The run itself is only part of the experience. After the routes end, many participants stay behind to eat, socialise, and build friendships. Malia says that is where much of the real networking happens.

“It’s optional,” she adds. “Yet we’re all here.”

The club’s visibility has now stretched far beyond Nairobi’s running circles. Chepkor is currently a brand ambassador for the Swiss running company On, and the club recently co-hosted a lifestyle run at Windsor Golf Club that attracted more than 500 people.

That a global sportswear company came to Nairobi looking for a running club started by a lawyer and three friends says something about how quickly the movement has grown.

Alfredo St. Forbes, a lead coach with a degree in health science and certification from the National Academy of Sports Medicine (NASM), says the cultural shift is becoming visible beyond fitness itself.

“A few months ago, even the alcohol industry was complaining that they’re not getting as much revenue,” he says. “Gen Zs and millennials are starting to pick up what it means to be athletic as a lifestyle. Kenya is becoming an athletic nation.”

Behind the growth of We Run Nairobi, however, was a much more personal struggle.
Before WRN existed, Chepkor had been navigating one of the hardest periods of her professional life. After working in public international law, she made the difficult decision to transition into traditional legal practice, a move that effectively required her to start over.

“You’re starting from the very bottom once again. You’re taking a cut in everything,” she says. “There’s a dissonance with where you’re at, where you should be, where your peers are.”

That uncertainty lasted for nearly three years. Through it all, running became the one constant she refused to lose.

“When something else is failing, you hold on so dearly to the one thing that you have control over.”

Building We Run Nairobi also came with financial strain. Organising weekly events at scale across neighbourhoods that participants travel long distances to reach required money, time, and consistency. For a long period, Chepkor was funding much of it herself.

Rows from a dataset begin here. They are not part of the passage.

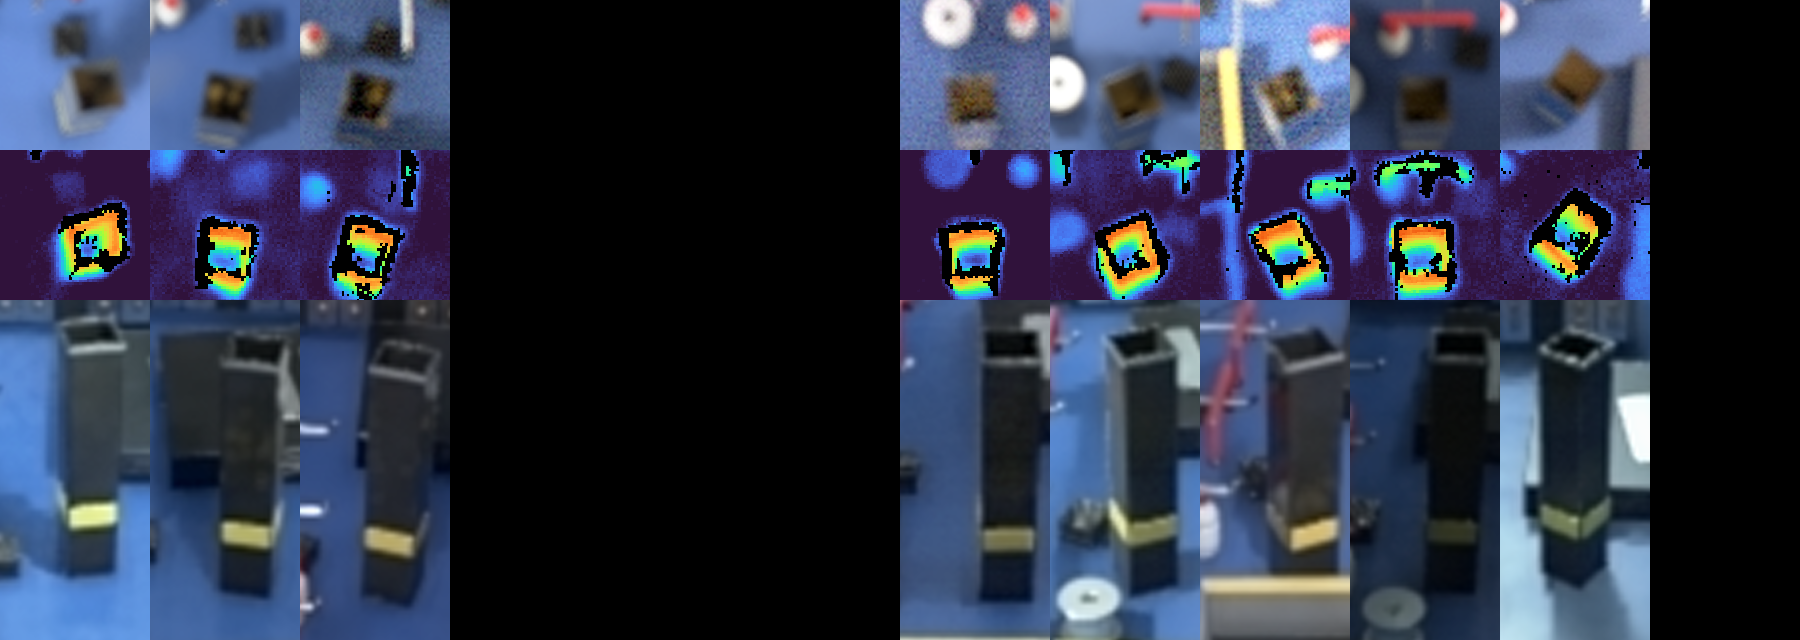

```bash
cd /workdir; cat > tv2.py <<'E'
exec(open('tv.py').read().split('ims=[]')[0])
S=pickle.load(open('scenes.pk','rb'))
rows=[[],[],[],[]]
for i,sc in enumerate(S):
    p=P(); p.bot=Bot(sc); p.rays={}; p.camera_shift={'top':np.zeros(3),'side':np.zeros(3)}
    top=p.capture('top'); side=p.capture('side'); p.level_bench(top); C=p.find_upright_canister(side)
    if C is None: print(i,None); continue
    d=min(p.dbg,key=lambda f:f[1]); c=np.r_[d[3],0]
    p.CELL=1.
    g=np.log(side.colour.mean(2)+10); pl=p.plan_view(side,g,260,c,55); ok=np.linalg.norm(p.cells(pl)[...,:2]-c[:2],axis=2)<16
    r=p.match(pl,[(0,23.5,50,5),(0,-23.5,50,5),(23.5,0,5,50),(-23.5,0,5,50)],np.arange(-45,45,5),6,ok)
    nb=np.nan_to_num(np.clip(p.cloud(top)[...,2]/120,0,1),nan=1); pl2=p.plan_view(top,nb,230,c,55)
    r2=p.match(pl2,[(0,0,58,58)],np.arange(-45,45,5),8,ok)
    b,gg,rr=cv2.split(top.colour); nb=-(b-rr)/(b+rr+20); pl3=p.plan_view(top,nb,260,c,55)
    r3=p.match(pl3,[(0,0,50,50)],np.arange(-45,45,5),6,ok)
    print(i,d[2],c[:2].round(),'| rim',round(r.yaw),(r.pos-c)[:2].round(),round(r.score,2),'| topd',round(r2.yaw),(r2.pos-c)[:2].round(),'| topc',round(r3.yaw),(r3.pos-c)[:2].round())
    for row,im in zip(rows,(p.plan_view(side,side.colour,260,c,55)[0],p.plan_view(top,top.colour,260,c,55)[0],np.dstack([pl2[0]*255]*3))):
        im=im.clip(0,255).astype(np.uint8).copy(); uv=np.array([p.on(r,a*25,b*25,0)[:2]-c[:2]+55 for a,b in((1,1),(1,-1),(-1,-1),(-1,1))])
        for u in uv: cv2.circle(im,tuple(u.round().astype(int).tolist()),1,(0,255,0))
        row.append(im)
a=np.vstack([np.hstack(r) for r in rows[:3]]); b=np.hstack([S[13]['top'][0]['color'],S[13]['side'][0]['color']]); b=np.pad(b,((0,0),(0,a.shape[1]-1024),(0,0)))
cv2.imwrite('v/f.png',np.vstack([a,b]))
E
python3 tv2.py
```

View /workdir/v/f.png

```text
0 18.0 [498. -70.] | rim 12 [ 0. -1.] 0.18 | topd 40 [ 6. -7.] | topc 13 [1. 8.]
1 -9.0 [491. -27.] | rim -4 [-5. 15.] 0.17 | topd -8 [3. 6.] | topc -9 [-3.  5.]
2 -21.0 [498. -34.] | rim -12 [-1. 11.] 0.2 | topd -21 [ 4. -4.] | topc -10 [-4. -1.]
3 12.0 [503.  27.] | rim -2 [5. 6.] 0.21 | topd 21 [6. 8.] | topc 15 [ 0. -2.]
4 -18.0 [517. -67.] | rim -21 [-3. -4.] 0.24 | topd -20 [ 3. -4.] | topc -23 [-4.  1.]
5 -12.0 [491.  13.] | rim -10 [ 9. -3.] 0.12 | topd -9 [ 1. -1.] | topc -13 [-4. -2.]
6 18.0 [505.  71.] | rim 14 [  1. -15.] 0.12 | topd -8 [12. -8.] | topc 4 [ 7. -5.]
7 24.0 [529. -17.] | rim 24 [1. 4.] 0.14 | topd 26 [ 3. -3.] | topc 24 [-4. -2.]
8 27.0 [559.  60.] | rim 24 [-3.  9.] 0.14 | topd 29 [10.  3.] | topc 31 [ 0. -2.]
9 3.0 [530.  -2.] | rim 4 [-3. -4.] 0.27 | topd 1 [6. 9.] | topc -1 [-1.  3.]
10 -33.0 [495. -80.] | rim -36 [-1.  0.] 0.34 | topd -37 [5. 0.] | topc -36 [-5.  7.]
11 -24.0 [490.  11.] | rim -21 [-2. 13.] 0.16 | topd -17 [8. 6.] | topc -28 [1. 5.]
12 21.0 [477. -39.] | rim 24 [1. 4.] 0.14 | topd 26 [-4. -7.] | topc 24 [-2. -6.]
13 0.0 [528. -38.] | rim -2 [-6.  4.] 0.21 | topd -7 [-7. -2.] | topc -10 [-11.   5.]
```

“It couldn’t continue being a role that takes up all of your time for free,” she says. “So it had to make a business case for itself so that it can move on to the next person.”

Today, corporate partnerships help sustain the operations behind the scenes, though Chepkor is realistic about how long it took to get there.

“It has taken on a sustainable angle a little way later than when it started,” she says. “Which I guess is just the case for anything that starts up.”

The idea is now spreading beyond Nairobi. Communities from other parts of Kenya have started reaching out, asking whether the model can be replicated in their towns and cities.

“We get enough requests to replicate it in different parts of the country,” she says. “But at the core of that is always sustainability, because they always have to be free.”

Most Saturdays, the run ends with a DJ set. By 10:00 AM, the parking lot has transformed into a dance floor filled with runners still catching their breath, laughing, talking, and moving together in broad daylight.

“We’re all sober, dancing, and joyous in association with movement,” Chepkor says. “It proves that we are a ‘good time’ continent. But that joy doesn’t have to be tied to the night.”

Chepkor has effectively turned Nairobi’s streets into a public gym that anyone can join. In a city where access to public parks and recreational spaces remains limited, that accessibility matters.

When the warm-down session finishes at KOFISI Square, people do not rush home immediately. They stay behind for coffee, conversations, and discussions about the route, the hills, and which parts of the run hurt the most.

Nairobi once came alive mainly after dark. Chepkor is making the case for the other end of the day.